Стол, и правда, оказался там, где сказали. Но ни бумаги на нем, ни ручки хотя бы перьевой, а о чернильнице к ней и говорить нечего. Это в судебных присутствиях Х1Х века подобные мелочи были обязательны, как, к слову, и штатный писарь для помощи тем, кто безграмотен, а мы уже третье тысячелетие отсчитывать стали. Теперь для посетителей судов надобно компьютер бы ставить с принтером, чтобы распечатывать иски, прошения и заявления, да денег, видно, юстиции достает только на приставов, охраняющих вход в суд и даже зачем-то посаженных возле канцелярии — по другую сторону от ее двери, на одной линии со столом для писания жалоб без бумаги и пишущих инструментов.
Хорошо, бумага с ручкой нашлись в моей сумке, но вот переписать жалобу никак не получалось. В тяжелой зимней одежке и не очень-то изогнешься, и рука как в гипс закована, почему строчки наползали одна на другую, да так коряво, что и криминалисту-почерковеду не разобрать. Да стоя и без зимнего облачения неловко писать, а к столу почему-то стул не приставлен. И в обозримом замкнутом пространстве второго этажа суда никаких других сидений, пусть даже табуретки, не видно. Пристав, наверное, единственное экспроприировал, чтобы не стоять по стойке «смирно» у двери в канцелярию, а сидеть, уткнув руки в боки. Не уступит и на минуту в такой позе, прикипел к стулу, должность свою исполняя, да и на меня уже с подозрением зыркает: чего этот елозит рукавами шубы по столу, бумагу марая?
«У канцеляристов попрошу!» — отчаялся я переписать разборчиво жалобу.
— Чего-чего?! — ахнули канцеляристы на мою невинную просьбу в один голос. — А диван вам не поставить?
От дивана я скромно отказался, но попросил вместо стула табуретку.
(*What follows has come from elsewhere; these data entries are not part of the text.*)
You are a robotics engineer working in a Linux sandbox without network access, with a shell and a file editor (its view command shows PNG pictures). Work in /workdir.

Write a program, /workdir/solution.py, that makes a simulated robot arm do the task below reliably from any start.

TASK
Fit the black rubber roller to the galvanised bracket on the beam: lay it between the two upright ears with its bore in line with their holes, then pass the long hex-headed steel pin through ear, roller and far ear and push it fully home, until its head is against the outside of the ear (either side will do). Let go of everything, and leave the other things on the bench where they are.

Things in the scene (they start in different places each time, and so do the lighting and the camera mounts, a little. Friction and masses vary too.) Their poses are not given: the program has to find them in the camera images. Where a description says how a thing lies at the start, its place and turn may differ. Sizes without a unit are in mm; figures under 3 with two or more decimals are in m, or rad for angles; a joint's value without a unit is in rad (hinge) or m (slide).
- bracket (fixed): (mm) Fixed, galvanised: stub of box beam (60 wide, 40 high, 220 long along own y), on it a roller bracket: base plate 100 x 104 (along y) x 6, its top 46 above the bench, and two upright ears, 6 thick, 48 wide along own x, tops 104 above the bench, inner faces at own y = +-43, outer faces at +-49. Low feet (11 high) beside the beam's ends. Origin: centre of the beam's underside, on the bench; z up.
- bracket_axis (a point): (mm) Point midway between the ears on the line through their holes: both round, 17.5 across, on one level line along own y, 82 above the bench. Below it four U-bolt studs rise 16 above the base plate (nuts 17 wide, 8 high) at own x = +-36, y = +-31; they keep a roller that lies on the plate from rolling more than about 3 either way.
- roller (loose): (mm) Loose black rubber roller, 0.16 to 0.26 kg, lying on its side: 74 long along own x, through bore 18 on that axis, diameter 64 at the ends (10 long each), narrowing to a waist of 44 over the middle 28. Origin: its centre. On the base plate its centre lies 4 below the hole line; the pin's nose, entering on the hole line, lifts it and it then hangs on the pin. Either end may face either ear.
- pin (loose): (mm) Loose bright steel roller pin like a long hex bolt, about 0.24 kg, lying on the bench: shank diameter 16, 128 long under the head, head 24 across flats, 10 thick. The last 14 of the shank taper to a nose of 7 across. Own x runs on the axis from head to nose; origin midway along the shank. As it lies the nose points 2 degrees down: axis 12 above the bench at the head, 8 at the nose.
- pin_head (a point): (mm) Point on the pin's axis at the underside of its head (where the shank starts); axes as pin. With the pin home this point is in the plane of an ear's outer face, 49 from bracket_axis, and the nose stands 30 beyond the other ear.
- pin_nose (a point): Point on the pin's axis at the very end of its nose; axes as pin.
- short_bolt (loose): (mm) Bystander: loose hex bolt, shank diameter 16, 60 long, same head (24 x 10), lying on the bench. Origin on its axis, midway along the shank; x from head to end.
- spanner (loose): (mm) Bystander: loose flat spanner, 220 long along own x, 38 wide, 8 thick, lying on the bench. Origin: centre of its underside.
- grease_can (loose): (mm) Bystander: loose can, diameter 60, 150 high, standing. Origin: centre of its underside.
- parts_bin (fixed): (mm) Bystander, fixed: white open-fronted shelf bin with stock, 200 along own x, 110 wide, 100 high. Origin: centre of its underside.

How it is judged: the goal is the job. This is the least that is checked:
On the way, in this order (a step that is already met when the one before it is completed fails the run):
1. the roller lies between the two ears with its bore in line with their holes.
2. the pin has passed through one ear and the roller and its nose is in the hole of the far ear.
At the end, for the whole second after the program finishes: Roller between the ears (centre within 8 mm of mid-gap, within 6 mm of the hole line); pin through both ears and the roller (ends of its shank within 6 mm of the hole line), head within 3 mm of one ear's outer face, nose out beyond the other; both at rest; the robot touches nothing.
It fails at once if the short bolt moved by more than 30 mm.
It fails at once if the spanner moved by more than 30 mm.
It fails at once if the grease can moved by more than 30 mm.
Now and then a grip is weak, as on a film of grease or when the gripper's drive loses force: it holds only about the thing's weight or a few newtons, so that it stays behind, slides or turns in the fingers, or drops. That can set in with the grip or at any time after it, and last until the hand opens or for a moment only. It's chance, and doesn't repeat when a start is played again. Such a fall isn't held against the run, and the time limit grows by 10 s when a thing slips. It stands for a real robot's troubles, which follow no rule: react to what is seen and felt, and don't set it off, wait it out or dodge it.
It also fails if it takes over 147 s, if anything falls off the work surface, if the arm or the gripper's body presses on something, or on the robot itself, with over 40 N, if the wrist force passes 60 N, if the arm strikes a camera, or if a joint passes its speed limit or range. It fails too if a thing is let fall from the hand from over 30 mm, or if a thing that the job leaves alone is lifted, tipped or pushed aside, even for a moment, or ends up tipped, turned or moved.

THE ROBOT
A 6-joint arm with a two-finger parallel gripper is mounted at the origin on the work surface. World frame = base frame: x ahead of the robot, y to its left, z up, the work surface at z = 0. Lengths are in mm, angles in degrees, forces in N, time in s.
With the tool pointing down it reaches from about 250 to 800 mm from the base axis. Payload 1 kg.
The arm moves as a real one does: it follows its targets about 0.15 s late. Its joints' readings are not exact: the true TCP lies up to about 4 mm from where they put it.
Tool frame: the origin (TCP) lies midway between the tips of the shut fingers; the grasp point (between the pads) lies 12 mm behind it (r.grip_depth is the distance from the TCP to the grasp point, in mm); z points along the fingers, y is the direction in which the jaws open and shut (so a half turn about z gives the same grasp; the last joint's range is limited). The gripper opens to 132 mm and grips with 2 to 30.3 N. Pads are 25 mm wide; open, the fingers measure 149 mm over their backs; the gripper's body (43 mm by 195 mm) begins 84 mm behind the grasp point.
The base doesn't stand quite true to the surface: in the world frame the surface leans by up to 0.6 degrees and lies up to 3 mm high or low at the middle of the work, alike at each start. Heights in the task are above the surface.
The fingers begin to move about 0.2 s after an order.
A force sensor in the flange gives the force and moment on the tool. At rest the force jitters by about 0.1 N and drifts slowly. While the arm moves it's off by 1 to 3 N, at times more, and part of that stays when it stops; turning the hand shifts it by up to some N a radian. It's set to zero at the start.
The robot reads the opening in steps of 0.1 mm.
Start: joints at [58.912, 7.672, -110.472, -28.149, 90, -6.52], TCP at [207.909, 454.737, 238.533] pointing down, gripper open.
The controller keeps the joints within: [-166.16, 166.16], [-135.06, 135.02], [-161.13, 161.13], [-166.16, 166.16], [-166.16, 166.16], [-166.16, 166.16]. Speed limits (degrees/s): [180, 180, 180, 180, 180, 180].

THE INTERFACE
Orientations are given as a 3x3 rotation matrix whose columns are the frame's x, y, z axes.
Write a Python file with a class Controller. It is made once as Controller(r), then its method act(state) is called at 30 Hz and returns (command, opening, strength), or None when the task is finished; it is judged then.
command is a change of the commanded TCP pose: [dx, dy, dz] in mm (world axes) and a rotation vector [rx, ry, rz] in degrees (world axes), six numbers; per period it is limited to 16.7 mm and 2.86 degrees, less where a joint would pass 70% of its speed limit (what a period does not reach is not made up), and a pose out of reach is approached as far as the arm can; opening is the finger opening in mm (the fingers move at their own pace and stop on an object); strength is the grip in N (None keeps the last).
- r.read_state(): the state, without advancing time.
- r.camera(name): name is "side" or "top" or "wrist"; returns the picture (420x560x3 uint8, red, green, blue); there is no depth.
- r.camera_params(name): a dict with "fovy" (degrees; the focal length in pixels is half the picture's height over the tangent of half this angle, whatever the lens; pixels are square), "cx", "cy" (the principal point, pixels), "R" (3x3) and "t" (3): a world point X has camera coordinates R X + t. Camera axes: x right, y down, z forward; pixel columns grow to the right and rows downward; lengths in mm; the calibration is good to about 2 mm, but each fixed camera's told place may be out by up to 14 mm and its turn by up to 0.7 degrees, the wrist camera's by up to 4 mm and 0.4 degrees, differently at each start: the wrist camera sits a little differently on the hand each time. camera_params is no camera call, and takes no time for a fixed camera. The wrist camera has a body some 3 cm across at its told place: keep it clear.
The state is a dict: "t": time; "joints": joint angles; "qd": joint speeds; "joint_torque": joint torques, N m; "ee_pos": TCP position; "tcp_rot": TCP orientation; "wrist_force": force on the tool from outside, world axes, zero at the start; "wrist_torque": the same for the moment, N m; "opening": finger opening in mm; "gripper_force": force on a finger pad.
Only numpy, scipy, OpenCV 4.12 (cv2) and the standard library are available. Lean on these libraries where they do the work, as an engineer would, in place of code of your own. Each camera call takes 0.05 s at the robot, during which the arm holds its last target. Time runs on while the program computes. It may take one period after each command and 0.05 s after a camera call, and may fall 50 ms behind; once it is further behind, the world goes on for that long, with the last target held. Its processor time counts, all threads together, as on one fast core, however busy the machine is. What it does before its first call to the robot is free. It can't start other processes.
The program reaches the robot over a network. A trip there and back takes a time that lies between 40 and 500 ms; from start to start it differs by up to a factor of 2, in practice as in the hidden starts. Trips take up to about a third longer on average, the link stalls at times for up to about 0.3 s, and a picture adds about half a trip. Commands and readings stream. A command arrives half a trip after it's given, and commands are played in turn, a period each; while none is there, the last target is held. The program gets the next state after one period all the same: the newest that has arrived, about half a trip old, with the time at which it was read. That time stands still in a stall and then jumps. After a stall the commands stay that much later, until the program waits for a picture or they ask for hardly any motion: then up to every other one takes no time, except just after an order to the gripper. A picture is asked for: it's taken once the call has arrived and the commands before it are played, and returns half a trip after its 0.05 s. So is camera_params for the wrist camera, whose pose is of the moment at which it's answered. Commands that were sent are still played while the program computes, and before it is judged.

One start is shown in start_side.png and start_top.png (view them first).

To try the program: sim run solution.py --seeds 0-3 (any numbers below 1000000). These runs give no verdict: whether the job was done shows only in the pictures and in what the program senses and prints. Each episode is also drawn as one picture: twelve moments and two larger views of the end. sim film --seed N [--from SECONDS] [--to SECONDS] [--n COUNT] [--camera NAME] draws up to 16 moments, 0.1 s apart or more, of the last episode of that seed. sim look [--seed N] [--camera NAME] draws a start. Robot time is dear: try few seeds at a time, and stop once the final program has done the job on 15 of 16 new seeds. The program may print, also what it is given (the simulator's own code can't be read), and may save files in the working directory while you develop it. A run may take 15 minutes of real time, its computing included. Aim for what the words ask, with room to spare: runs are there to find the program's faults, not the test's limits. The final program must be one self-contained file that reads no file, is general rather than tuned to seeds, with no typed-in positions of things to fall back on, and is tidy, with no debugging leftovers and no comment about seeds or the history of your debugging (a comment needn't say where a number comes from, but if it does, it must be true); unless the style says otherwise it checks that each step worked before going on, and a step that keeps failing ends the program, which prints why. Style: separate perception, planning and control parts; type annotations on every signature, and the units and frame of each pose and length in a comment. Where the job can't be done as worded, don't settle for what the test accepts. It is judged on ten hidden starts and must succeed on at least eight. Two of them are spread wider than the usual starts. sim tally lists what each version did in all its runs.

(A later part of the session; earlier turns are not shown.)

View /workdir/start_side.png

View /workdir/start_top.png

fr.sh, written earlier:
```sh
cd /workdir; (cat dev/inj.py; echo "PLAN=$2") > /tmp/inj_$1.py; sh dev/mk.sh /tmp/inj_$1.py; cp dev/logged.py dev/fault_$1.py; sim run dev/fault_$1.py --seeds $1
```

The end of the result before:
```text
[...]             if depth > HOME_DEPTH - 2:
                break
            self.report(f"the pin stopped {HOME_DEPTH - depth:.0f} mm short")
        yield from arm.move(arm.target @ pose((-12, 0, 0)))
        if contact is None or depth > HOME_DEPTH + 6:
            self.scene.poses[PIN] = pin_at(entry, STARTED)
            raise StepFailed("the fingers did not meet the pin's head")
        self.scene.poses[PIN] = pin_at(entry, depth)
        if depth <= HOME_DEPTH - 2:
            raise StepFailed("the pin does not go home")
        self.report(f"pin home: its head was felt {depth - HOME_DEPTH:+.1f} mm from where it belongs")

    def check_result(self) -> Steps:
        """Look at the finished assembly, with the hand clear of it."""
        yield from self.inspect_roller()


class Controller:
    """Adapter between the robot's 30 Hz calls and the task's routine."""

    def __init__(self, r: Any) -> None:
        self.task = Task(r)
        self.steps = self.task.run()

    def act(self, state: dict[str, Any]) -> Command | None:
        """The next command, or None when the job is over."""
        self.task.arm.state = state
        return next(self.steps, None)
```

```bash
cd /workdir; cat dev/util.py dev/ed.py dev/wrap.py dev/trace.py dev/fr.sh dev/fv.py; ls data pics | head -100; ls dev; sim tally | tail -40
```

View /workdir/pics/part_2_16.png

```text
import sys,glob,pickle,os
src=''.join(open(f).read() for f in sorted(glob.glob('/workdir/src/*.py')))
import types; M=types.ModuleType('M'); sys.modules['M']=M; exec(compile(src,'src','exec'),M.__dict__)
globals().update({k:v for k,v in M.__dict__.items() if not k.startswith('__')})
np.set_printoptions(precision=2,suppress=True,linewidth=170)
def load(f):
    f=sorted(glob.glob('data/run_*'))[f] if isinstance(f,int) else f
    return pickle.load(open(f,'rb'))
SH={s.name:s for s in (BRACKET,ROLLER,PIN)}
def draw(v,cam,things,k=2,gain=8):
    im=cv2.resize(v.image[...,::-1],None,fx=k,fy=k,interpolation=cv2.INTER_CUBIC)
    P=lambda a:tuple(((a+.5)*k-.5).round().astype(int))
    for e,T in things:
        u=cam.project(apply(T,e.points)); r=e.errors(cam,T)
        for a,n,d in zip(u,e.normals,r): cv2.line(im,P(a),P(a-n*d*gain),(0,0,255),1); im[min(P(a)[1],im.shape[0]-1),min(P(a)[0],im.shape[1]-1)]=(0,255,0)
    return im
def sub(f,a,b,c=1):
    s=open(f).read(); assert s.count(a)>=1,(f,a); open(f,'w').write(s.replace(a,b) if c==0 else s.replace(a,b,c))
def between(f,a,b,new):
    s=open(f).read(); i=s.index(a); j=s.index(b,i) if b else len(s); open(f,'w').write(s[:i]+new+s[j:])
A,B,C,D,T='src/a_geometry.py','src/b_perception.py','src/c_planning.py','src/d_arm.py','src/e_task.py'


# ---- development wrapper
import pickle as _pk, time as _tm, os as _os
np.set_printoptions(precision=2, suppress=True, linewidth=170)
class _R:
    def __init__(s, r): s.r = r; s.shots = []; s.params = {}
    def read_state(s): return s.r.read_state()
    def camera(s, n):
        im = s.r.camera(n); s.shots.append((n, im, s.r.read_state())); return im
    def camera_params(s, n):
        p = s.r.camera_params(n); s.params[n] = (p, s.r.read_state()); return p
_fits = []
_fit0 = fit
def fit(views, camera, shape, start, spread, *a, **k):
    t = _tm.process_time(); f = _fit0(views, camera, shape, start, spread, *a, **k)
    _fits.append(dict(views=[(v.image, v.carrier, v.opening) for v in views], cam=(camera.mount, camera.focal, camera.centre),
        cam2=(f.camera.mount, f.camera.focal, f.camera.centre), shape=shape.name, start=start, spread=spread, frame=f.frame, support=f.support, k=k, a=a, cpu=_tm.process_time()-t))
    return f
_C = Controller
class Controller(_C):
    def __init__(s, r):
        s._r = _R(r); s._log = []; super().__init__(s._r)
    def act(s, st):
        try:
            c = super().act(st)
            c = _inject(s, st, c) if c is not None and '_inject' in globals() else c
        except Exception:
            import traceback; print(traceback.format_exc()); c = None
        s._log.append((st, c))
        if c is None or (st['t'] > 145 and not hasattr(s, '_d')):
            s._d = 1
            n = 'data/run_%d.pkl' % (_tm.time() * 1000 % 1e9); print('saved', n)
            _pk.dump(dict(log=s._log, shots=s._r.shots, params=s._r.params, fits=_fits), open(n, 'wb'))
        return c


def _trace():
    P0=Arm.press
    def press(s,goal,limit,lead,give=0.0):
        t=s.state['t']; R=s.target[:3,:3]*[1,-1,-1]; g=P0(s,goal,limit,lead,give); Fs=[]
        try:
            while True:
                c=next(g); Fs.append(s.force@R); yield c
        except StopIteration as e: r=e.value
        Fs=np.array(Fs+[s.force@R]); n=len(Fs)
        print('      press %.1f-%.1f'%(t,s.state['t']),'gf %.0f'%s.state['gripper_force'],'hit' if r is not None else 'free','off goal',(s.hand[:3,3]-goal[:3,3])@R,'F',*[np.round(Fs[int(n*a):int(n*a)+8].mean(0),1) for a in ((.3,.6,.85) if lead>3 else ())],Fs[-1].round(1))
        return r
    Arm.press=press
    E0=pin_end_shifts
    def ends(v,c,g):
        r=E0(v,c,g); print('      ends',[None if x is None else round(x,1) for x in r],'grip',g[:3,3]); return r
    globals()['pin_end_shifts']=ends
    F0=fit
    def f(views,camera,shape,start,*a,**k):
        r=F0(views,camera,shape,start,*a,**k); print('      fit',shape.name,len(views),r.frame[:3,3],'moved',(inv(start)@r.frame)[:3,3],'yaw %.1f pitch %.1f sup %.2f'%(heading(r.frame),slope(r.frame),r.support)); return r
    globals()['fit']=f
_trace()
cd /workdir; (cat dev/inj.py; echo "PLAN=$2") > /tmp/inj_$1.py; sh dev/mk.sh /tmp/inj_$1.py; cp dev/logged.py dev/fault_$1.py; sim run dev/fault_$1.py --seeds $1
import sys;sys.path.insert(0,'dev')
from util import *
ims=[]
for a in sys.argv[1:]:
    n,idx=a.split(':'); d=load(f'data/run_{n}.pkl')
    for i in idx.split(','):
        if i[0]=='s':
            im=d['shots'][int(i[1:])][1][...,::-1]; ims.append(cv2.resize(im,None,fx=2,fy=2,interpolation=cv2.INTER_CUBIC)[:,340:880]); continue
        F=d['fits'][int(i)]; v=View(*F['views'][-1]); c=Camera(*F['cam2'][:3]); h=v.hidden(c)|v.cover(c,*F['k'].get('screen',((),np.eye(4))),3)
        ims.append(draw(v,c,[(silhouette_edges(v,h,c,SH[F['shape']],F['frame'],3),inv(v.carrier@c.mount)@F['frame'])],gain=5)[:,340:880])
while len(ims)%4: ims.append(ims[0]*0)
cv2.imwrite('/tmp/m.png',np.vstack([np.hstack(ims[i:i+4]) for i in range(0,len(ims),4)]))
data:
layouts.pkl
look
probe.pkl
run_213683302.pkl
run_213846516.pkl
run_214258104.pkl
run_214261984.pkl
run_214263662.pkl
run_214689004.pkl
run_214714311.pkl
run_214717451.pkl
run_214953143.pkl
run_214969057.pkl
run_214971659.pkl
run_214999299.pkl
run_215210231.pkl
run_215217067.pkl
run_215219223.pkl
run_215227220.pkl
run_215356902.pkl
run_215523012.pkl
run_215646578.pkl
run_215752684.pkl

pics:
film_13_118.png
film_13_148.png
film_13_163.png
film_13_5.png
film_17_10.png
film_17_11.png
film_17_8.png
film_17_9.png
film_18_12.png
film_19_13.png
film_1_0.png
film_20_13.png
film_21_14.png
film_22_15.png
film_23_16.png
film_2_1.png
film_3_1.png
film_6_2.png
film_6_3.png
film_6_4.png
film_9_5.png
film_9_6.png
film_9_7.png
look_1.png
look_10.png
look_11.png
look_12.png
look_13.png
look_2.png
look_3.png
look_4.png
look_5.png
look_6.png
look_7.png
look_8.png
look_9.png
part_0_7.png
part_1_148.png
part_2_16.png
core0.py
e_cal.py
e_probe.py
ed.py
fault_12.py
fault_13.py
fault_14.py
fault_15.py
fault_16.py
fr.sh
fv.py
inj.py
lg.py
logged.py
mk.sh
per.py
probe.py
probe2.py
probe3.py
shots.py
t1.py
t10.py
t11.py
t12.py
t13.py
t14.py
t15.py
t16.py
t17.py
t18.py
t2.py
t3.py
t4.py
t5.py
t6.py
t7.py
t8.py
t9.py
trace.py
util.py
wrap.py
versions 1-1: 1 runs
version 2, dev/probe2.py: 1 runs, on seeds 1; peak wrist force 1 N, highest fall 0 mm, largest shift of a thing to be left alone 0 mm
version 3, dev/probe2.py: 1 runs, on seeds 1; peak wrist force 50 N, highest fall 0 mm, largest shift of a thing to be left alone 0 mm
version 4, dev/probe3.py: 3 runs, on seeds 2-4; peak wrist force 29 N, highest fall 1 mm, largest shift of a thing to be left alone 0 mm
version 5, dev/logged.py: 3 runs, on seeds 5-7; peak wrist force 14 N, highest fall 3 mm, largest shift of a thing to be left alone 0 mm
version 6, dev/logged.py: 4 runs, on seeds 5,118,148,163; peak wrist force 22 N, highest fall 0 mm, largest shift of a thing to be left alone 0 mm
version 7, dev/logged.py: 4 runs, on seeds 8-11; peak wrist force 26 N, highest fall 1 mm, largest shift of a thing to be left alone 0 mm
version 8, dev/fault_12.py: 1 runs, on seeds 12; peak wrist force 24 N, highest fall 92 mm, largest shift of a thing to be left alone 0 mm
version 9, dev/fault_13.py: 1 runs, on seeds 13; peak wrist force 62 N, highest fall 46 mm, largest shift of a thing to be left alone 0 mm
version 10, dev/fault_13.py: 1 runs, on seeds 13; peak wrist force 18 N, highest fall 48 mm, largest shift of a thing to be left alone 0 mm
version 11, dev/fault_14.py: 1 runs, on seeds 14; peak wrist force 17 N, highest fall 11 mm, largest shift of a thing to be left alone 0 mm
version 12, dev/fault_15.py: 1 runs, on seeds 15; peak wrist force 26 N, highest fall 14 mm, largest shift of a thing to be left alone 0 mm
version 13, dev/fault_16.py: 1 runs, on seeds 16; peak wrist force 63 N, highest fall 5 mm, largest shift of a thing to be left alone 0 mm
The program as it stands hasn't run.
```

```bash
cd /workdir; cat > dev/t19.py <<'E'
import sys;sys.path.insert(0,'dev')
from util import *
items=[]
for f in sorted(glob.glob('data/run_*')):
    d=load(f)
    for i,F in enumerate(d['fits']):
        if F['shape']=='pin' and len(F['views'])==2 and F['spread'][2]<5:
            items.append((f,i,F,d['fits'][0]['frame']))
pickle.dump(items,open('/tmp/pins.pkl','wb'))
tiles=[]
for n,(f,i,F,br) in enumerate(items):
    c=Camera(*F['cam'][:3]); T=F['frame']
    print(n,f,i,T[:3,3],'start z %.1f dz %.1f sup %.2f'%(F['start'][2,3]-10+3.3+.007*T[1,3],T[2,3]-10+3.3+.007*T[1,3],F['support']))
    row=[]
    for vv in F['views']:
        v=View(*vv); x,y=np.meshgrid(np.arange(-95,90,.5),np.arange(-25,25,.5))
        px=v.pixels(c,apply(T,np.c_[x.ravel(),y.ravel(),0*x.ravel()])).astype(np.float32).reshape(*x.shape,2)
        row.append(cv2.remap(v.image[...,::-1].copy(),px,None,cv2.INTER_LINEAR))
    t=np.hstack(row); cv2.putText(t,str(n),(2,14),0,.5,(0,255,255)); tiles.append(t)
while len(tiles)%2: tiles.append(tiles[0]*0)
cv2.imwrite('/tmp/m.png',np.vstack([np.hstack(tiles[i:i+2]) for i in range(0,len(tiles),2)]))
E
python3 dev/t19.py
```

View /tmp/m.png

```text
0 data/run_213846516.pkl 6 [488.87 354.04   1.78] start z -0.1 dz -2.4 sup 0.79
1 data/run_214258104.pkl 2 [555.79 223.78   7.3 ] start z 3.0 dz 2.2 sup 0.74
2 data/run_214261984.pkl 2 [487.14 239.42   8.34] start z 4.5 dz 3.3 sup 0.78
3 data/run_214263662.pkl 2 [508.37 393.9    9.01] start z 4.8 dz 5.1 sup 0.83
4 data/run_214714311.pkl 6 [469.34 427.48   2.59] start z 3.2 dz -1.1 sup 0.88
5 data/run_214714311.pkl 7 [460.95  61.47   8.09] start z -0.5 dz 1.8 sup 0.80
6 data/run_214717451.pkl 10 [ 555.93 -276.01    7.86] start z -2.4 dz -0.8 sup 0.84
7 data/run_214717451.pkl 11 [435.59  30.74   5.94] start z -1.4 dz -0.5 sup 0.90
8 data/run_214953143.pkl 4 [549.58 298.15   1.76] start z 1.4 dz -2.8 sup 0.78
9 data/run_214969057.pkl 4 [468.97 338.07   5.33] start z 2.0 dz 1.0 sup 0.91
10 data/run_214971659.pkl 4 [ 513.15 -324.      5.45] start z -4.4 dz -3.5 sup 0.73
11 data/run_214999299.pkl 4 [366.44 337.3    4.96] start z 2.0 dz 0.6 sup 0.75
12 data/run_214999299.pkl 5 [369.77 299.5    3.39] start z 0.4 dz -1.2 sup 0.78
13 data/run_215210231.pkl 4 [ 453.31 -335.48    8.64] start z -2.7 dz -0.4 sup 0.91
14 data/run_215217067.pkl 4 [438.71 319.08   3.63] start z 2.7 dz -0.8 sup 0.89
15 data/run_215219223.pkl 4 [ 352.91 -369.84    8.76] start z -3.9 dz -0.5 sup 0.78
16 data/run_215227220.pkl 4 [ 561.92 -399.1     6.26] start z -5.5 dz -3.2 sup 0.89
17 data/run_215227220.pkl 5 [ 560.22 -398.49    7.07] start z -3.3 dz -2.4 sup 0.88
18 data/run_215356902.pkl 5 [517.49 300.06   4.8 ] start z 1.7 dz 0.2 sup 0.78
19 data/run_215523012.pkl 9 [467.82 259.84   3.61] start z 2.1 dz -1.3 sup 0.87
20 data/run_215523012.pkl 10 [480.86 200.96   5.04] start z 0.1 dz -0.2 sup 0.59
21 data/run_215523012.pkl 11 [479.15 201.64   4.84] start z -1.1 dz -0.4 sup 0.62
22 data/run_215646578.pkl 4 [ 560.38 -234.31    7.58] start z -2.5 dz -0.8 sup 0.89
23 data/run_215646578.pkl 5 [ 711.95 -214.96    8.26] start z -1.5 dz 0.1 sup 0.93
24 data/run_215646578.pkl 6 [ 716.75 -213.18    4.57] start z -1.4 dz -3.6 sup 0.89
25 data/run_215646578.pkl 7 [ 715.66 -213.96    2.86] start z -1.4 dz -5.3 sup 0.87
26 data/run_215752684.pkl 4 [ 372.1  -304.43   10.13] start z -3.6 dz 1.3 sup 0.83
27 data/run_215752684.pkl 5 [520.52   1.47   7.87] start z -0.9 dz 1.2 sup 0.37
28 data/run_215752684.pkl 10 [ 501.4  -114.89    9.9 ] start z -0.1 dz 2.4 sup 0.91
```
На меня уставились, как на свихнувшегося:
— Какие табуретки в наше время?..
— Тогда хоть скамейку выделите.
— Скамейки в скверах ставят, а не в судах, — разъяснили мне.
— А стол без стула вроде бы и не стол вовсе, а только видимость, — не падаю я все же духом. — Как на нем писать?
— А вприсядочку, — молвит тут сладким голосом одна из канцеляристок.
— Вприсядочку вроде бы пляшут, — заходит у меня ум за разум от такого совета.
— Так пляшите и пишите, — вновь молвит сладко и даже в рифму.
Пришлось возвращаться к столу без стула несолоно хлебавши. И учиться писать…
Вприсядочку.

РАЗВЕ ЭТО ФАМИЛИЯ?
Мой сосед по этажу дома, в котором мы живем, решивший раз и навсегда покончить с вредными привычками вроде курения и злоупотребления алкоголем, начал путь к здоровому образу жизни с посещения одного из окружных отделов паспортной службы.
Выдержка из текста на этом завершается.